As another example, the first type of entities is merchants, and the second type of entities is customers. The first node is associated with a merchant, and the second node is associated with a customer. The edge linking the first node and the second node represents a relationship or transaction between the merchant and the customer. The score indicates a likelihood of a completion of a purchase transaction between the merchant and the customer, through which the customer purchases a good or a service from the merchant.

In some embodiments, the system 200 is also configured to visualize a graph or a subgraph based on scores associated with the edges. FIG. 5 is a flowchart of an example method 500 of visualizing a graph, in accordance with one or more embodiments. In various embodiments, the method includes different or additional steps than those described in conjunction with FIG. 5. Further, in some embodiments, the steps of the method may be performed in different orders than the order described in conjunction with FIG. 5. The method described in conjunction with FIG. 5 may be carried out by system 200 in various embodiments, while in other embodiments, the steps of the method are performed by any computer system capable of accessing a pre-trained neural network.

The system 200 identifies 510 a subset of nodes in a graph that are in a neighborhood of a target node. The neighborhood of the target node may be defined based on a maximum number of edges between the target node and another node. For example, if a maximum number of edges is 2, the nodes that are within 2 edges from the target node (i.e., one or two edges) are identified as in the neighborhood. The system 200 identifies 520 a subset of edges that link the subset of nodes in the neighborhood. After or during identifying the subset of nodes, the subset edges that link the subset of nodes can also be identified.

The system 200 traverses 530 at least the subset of edges to compute a score for each edge in the subset. Traversing 530 the subset of edges includes for each edge in the subset, the system 200 computes a score, indicating a likelihood of an occurrence of a transaction between two nodes linked by the edge. This process may be performed based on steps 440-470 in FIG. 4. Traversing 530 the subset of edges will result in multiple scores, each of which corresponds to an edge in the subset of edges.

The system 200 visualizes 540 at least a portion of the graph containing the subset of edges based in part on the computed scores. For example, the visualization may show multiple nodes connected with lines, which represent the edges. In some embodiments, different scores may correspond to different colored or formatted lines representing edges. In some embodiments, the edges that correspond to scores lower than a threshold are presented as a first color or first format (e.g., dotted line), and the edges that correspond to scores higher than the threshold are presented as a second color or second format (e.g., solid line). For example, in some embodiments, the visualization may be in a format similar to the graph shown in FIG. 1.

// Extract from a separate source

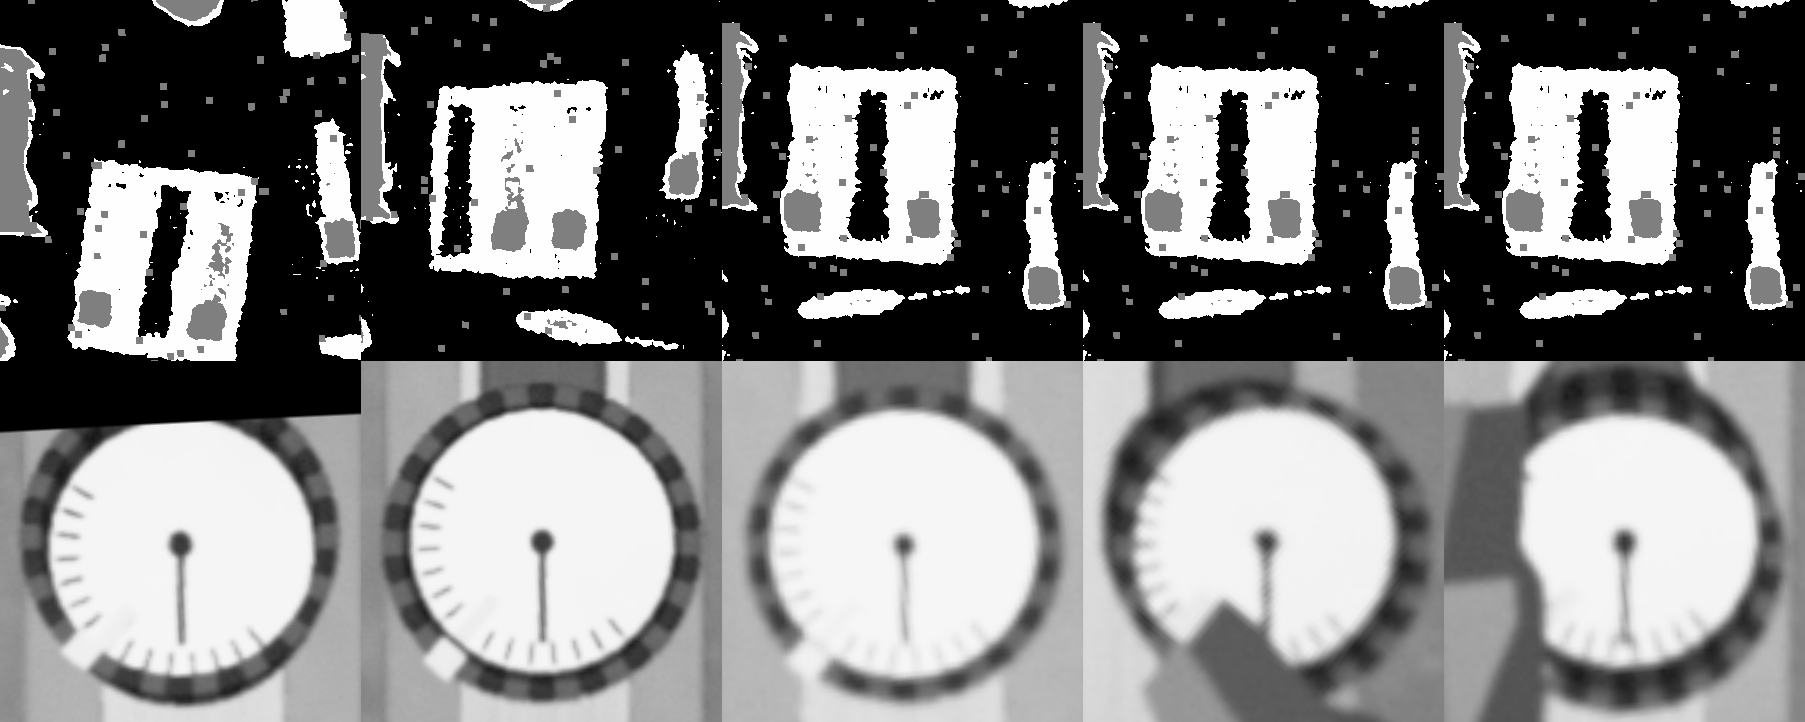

In some embodiments, the edges or corresponding nodes that correspond to scores lower than a threshold are omitted. For example, the target node may correspond to a salesperson. The scores corresponding to the edges represent a likelihood of a lead being converted to a customer by the salesperson. In some embodiments, the likelihood is lower than a threshold score, and the node corresponding to that customer and the edge linking to the lead may be omitted. Alternatively or in addition, the salesperson can set a threshold score, or a maximum number of leads that the salesperson can handle. The system can generate to show a subset of the leads based on the scores of the edges, the threshold score, and/or the maximum number of leads that the salesperson can handle. In some embodiments, the subset of the leads may be presented as a subgraph, a table, a list, and/or a combination thereof.

In some embodiments, the system 200 is also able to classify a node in a graph based in part on information related to related nodes and edges in the graph. FIG. 6 is a flowchart of an example method 600 of classifying a node in a graph, in accordance with one or more embodiments. In various embodiments, the method includes different or additional steps than those described in conjunction with FIG. 6. Further, in some embodiments, the steps of the method may be performed in different orders than the order described in conjunction with FIG. 6. The method described in conjunction with FIG. 6 may be carried out by system 200 in various embodiments, while in other embodiments, the steps of the method are performed by any computer system capable of accessing a pre-trained neural network.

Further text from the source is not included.